Anyway, make movies, get them in front of people's eyes at festivals and elsewhere, and don't worry too much about what folks like me who probably weren't really ever going to be on your wavelength anyway think.



Speaking of, here's the French-Canadian folks who got bits into DJ XL5's Nine Lives Zappin' Party, the comedy/fandom block edited to resemble a guy flipping through some weird channels for two hours, always one of the highlights of the festival. I won't try and run down all 22 shorts included, as some are extremely short, others are kind of pure mash-ups, and most didn't have notes taken, but I'll try and highlight the ones I really liked.

Also, this was shown as part of the pre-show, and I'm somewhere between "everyone I know would like this" and "if I have to see it, you have to see it":



As I start writing this on Tuesday (a mere five days later), my plans are And Your Bird Can Sing, Dare to Stop Us, Jessica Forever, Tokyo Ghoul S, and Dachra.
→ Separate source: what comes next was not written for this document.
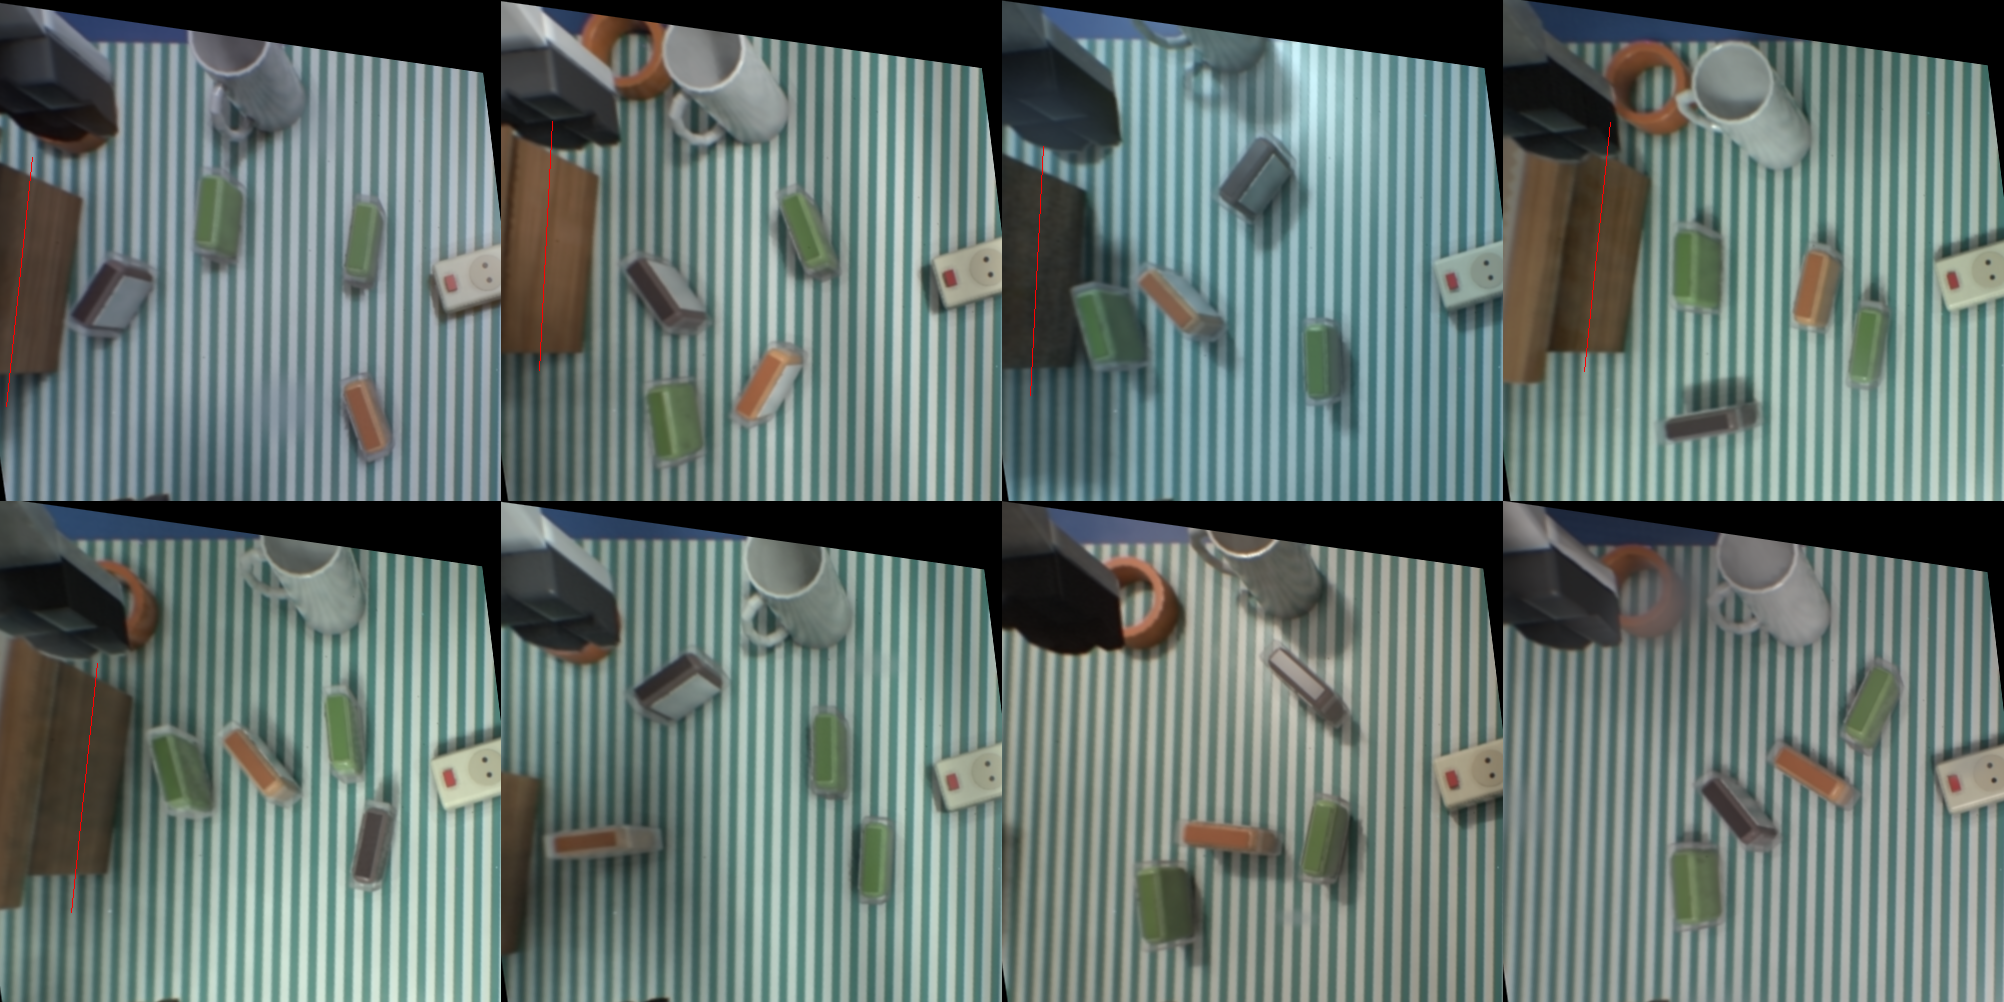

Neither The Crow on 35mm nor the super-sized five-hour Le Marathon Zappin' Party de DJ XL5 is likely a bad way to spend the evening.

Shooting the Mafia

* * * (out of four)
Seen 25 July 2019 in Salle J.A. DeSève (Fantasia International Film Festival, DCP)

This is an intriguing but odd documentary, in that it seems like it could be more focused or detailed or illustrative, but instead the filmmakers just let it take them where it would, and if that wasn't where they expected, so be it.

As a result, the film never seems to have as much of Letizia Battalagia's photography as it seems like it really "should", although that could be more an artifact of the film seldom stopping to comment on her work as art and/or journalism and thus calling attention to this image being hers and what it represents as such. There are also noticeable gaps likely based upon what she was interested in talking about, and that means they have to work around it. For instance, there's not much about her time in politics, or when she wasn't active in either politics or photography, so she takes a step back during the big Mafia trials, letting those major events play out without her. It sometimes makes her feel like a convenient way to look at Sicily in general, rather than the subject of the film.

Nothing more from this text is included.